You educated yourself and asked to see a gender therapist, but your parents would only take you to a Christian counselor. Seeing someone who tells you the solution to your problems is to get right with the creator that made you so miserable in the first place is not an effective healing solution.

Of course seeing someone who did not believe in your state of being would worsen your depression. Your obligatory, weekly church attendance was surely shamefully uncomfortable as well. Was only being allowed to be around people who supported the hurtful, hateful thoughts about you too difficult to stand? It was for me.

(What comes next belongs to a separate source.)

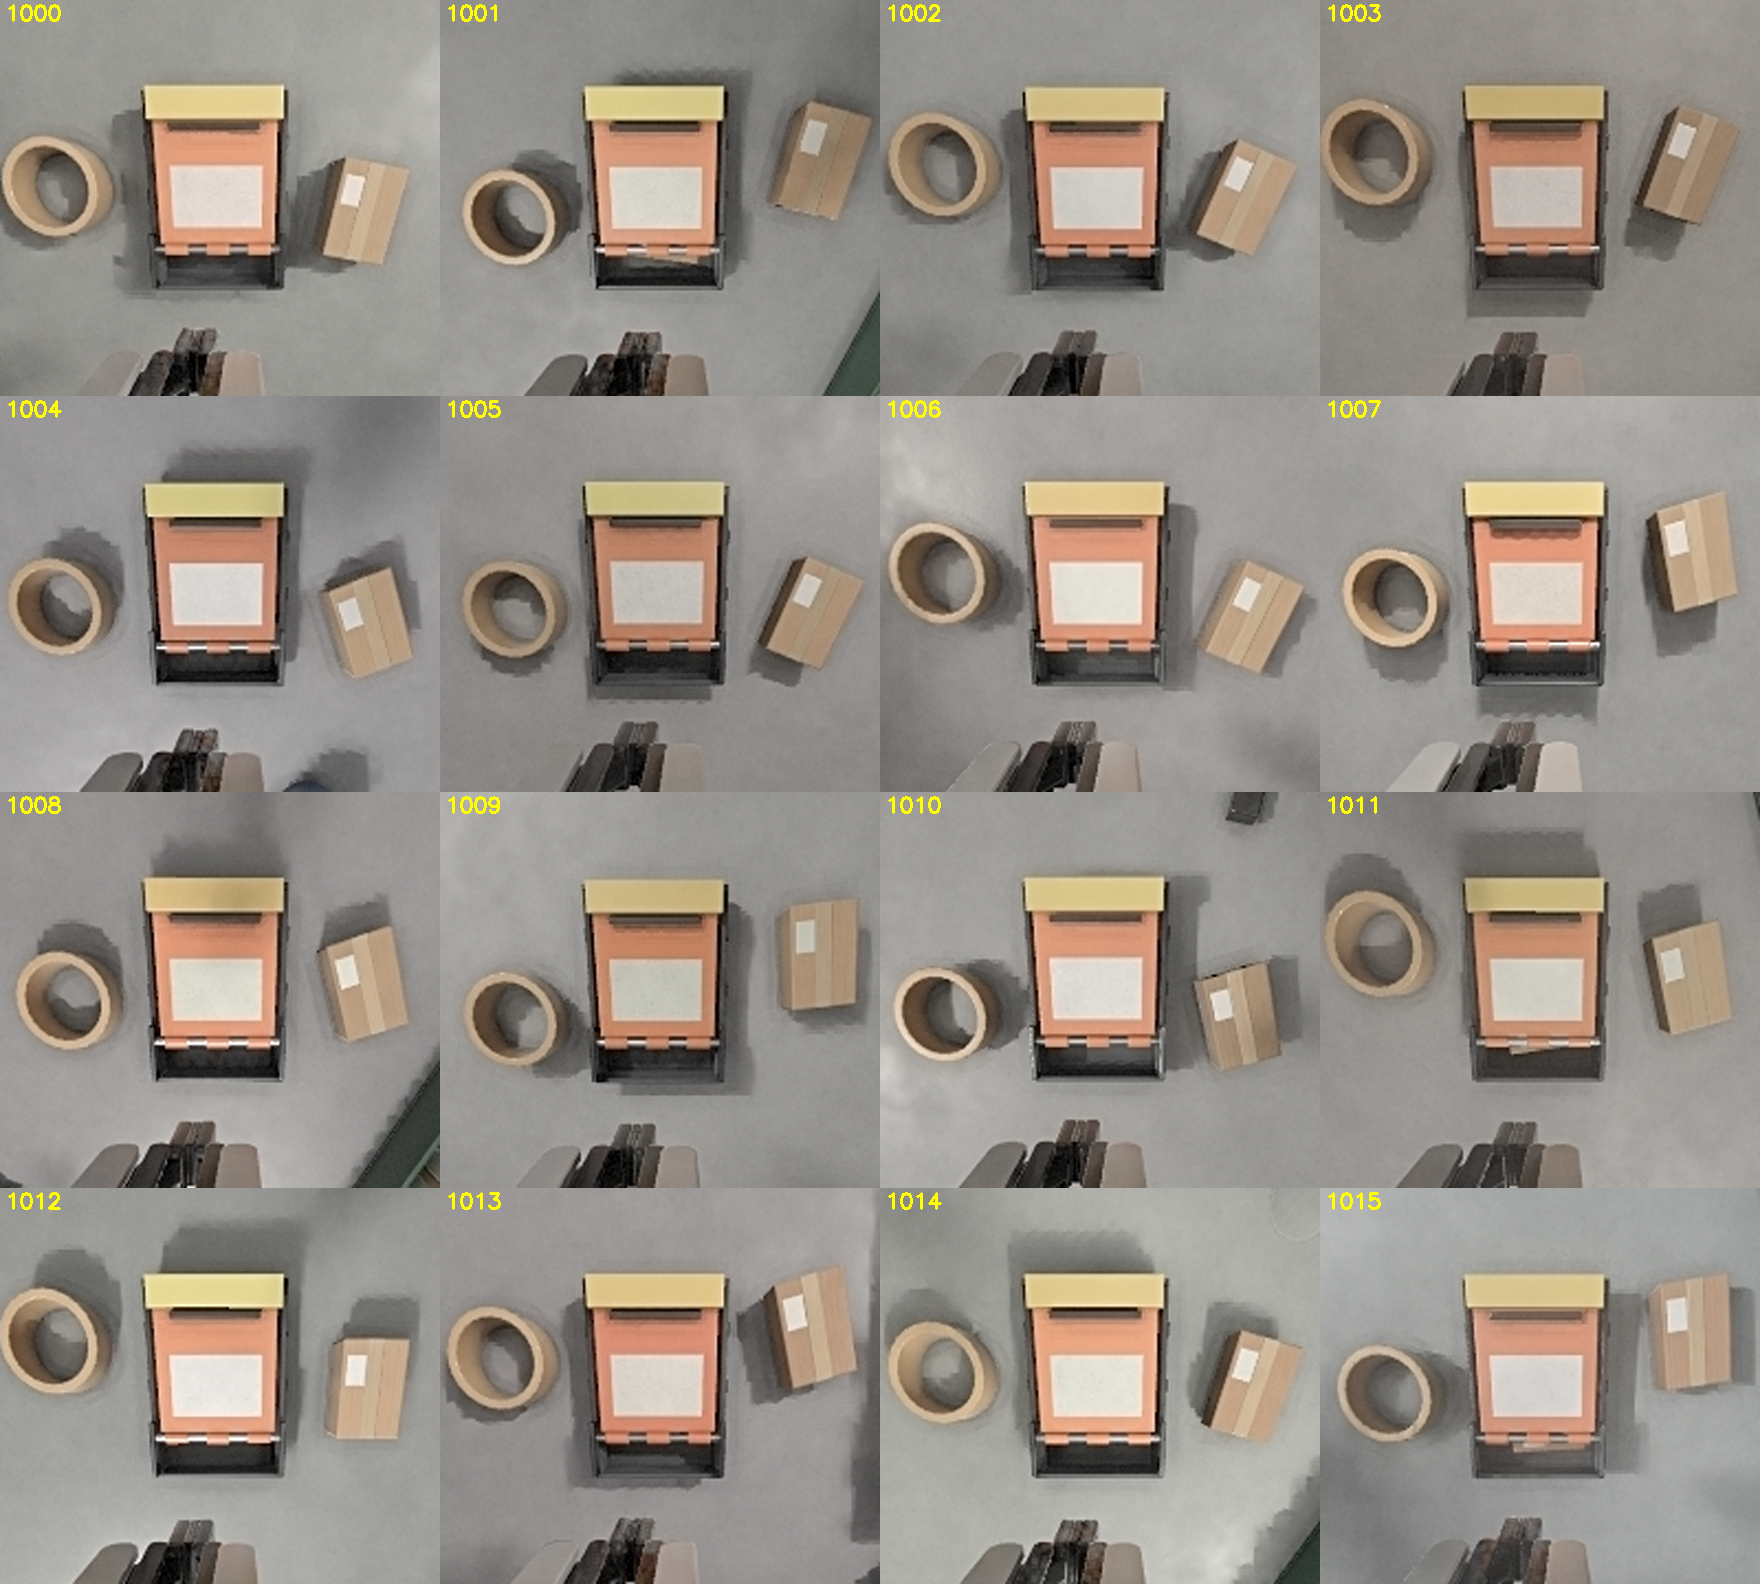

When I was 17, I too contemplated death, feeling its inevitability closer to my present than my peers. If not by my own hand, than a freakish turn of events inspired by the deity I no longer believed as savior in but still feared he would smite me down. You said in your Reddit post that you felt that God hated you because of who you were, and you may have thought you would be sent to hell. Life itself turned too hellish.

Teenagers kill themselves far too often. The aching, yet numbing pain that can accompany mental illness becomes too much to deal with, and they dip. It can be hard to imagine a life of happiness when you’ve been so unhappy in your young life. But no one wants to want to kill him or herself. The desire is borne as a solution to a problem that feels bigger than our lives.

Leelah, I am so sorry that you lost this battle. The world would be better with you in it, but in some small way I am glad that things happened this way, if only because I am able to know you at all.

And you are amazing. You said in your note, “People say ‘it gets better’ but that’s not true for me. It gets worse. Everyday I get worse.”

But Leelah, that’s not true. Everyday you were getting better. Everyday you were moving closer to understanding who you were and what you wanted, it was just clouded by too much pain to make it your main goal. But you were always good.